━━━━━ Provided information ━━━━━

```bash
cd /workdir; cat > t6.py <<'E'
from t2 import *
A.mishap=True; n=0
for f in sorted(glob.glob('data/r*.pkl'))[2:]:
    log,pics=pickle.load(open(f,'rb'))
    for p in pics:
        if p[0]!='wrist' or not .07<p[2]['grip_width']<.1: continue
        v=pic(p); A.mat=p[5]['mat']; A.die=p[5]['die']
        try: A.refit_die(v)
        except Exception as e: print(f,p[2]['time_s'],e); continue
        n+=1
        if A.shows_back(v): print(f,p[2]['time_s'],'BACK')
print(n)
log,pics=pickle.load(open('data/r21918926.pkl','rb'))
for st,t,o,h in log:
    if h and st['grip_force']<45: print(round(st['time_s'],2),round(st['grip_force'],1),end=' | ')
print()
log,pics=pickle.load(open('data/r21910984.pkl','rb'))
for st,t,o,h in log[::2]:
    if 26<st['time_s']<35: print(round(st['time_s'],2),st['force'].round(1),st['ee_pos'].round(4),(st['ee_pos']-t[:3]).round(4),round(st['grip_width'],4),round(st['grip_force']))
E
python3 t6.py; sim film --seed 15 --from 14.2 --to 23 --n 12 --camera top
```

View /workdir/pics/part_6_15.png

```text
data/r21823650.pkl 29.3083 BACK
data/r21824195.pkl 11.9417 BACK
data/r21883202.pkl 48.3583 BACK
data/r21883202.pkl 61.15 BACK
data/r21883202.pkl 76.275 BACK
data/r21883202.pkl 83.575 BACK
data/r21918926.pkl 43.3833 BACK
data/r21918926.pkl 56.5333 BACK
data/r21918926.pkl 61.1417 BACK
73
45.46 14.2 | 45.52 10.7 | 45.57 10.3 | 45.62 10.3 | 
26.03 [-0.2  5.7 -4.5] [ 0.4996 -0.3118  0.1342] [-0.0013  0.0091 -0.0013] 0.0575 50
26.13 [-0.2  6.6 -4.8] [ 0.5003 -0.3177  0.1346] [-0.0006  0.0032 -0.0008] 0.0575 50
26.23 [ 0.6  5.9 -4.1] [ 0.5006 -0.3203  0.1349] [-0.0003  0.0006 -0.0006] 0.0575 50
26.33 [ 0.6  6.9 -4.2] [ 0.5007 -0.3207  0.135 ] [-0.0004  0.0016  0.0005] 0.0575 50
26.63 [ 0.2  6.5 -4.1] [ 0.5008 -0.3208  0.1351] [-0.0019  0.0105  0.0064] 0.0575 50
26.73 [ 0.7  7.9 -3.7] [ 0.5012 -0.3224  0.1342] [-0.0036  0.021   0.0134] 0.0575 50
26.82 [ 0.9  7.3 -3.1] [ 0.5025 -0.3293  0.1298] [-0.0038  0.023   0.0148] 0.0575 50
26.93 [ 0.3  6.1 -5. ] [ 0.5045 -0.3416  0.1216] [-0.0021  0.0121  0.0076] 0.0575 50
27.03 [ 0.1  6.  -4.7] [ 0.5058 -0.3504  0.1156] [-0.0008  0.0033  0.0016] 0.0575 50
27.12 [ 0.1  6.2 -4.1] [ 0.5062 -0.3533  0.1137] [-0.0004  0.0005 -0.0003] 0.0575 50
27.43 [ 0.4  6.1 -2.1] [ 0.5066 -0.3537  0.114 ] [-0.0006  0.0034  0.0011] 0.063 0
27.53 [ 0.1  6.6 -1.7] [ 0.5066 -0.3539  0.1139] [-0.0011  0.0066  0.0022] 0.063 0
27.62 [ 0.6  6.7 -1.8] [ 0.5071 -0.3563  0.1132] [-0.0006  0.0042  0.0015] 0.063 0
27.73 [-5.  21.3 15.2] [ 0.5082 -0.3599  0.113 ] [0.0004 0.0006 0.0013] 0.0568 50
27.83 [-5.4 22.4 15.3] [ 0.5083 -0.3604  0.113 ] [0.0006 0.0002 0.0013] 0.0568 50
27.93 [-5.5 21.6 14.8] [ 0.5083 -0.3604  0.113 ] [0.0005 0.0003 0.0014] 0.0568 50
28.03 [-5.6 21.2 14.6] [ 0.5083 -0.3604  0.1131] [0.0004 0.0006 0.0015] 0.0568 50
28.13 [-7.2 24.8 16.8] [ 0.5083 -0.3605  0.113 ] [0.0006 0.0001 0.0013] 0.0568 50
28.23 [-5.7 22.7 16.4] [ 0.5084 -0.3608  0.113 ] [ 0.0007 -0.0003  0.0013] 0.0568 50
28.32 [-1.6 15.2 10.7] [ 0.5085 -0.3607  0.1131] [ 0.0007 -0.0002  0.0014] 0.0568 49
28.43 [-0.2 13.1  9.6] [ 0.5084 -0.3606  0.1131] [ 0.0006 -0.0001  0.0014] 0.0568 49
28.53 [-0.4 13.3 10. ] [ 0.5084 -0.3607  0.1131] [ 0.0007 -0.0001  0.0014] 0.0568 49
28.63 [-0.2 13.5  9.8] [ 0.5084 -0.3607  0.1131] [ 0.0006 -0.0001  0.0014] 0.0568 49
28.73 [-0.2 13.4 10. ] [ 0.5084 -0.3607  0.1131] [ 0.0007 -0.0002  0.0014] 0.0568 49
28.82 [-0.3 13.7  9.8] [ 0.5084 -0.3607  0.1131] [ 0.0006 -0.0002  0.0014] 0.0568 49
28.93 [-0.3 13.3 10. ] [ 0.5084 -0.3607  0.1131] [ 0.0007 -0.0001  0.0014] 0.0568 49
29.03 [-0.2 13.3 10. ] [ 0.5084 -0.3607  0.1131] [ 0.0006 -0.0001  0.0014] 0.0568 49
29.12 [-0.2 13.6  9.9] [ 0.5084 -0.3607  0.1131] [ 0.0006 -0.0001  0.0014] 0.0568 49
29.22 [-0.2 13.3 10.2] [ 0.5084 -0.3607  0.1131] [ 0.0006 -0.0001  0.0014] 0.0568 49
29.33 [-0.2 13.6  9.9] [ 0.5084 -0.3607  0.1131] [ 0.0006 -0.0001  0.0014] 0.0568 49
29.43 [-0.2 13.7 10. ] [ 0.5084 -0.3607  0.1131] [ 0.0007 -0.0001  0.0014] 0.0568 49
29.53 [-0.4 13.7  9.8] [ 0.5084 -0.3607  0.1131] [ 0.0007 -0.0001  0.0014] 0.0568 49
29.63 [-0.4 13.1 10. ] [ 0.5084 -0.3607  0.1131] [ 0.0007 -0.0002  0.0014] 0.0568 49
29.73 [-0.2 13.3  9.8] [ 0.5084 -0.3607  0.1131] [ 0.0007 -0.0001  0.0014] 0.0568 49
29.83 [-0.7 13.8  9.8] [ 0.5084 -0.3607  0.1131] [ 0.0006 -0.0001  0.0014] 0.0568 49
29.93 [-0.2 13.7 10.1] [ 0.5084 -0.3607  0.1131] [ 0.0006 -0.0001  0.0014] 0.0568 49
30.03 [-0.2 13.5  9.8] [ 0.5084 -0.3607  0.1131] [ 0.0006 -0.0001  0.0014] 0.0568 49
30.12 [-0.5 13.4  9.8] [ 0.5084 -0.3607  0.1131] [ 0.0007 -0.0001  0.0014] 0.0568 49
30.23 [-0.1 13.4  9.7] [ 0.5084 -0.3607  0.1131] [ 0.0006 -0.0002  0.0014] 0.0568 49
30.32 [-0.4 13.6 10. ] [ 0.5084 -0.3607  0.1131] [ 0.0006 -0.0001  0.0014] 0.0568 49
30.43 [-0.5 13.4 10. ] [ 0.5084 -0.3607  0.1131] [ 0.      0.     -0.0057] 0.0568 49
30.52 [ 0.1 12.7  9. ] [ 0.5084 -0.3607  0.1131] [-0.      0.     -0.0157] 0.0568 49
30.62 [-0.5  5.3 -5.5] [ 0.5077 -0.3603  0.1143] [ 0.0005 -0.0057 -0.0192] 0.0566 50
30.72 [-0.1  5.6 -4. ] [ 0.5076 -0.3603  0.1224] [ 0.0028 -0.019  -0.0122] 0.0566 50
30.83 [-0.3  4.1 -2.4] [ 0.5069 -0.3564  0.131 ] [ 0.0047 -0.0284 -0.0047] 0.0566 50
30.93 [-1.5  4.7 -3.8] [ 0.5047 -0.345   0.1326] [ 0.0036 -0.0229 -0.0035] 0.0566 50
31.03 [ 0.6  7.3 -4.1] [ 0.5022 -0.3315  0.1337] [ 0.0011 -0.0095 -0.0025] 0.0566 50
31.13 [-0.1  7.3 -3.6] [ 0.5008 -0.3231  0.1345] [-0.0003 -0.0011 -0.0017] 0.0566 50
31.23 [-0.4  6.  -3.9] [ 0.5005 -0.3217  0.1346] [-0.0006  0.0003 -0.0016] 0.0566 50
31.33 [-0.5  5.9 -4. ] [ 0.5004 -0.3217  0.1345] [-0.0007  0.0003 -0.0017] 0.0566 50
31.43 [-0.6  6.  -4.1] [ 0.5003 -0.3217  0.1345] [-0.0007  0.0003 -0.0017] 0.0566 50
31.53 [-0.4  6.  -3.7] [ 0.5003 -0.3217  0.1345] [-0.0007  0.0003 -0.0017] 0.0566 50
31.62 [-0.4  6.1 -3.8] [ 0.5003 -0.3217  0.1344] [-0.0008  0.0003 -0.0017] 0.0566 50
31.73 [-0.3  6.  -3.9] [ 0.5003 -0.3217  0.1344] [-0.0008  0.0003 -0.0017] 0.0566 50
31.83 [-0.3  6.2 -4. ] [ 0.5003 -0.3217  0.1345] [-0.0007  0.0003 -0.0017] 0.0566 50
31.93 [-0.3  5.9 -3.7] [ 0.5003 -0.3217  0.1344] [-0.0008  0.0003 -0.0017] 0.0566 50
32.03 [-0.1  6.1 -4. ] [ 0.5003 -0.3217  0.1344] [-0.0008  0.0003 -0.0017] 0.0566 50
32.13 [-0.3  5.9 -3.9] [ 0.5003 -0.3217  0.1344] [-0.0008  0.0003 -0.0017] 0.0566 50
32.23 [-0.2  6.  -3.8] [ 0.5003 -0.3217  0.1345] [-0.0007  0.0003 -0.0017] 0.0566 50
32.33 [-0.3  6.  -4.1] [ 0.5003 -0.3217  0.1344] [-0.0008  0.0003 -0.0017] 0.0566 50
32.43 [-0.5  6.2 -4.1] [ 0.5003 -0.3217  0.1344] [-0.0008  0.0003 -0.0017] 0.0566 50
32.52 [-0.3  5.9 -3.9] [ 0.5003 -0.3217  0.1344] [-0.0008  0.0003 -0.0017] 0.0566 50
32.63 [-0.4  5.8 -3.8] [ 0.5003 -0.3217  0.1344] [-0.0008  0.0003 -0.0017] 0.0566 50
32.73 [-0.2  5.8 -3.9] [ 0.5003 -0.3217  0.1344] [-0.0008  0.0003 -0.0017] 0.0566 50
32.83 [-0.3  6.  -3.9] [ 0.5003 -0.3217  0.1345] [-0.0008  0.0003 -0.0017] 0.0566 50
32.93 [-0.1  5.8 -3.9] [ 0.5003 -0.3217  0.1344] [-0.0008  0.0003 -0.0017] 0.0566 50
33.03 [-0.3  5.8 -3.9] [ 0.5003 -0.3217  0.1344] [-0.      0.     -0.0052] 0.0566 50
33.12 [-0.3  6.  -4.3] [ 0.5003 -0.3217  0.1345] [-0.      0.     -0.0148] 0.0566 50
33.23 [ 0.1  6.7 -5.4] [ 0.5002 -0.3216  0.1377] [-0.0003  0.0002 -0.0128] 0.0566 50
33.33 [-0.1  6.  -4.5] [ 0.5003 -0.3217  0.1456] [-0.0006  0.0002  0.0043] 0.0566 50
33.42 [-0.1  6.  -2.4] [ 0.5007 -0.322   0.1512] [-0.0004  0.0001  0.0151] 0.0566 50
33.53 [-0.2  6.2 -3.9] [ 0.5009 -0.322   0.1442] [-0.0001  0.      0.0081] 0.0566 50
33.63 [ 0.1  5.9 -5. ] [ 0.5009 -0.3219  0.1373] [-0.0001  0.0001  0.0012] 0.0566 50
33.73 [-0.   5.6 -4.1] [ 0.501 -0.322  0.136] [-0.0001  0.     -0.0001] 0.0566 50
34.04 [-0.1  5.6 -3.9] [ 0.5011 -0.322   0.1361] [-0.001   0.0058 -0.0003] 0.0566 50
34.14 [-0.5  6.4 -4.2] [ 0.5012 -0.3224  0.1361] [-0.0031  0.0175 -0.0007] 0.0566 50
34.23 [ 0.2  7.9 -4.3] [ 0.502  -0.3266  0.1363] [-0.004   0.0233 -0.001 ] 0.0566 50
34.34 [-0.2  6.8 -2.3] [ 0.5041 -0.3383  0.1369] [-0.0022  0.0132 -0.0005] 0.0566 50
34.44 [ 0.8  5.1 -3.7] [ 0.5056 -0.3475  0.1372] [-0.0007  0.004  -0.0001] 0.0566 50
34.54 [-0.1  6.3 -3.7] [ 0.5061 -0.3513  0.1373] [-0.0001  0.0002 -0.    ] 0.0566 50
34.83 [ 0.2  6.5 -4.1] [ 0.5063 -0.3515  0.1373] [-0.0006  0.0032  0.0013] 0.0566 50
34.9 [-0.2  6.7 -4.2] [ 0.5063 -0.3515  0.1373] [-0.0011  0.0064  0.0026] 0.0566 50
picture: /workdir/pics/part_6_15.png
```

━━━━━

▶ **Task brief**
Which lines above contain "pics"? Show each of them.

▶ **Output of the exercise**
    log,pics=pickle.load(open(f,'rb'))
    for p in pics:
log,pics=pickle.load(open('data/r21918926.pkl','rb'))
log,pics=pickle.load(open('data/r21910984.pkl','rb'))
View /workdir/pics/part_6_15.png
picture: /workdir/pics/part_6_15.png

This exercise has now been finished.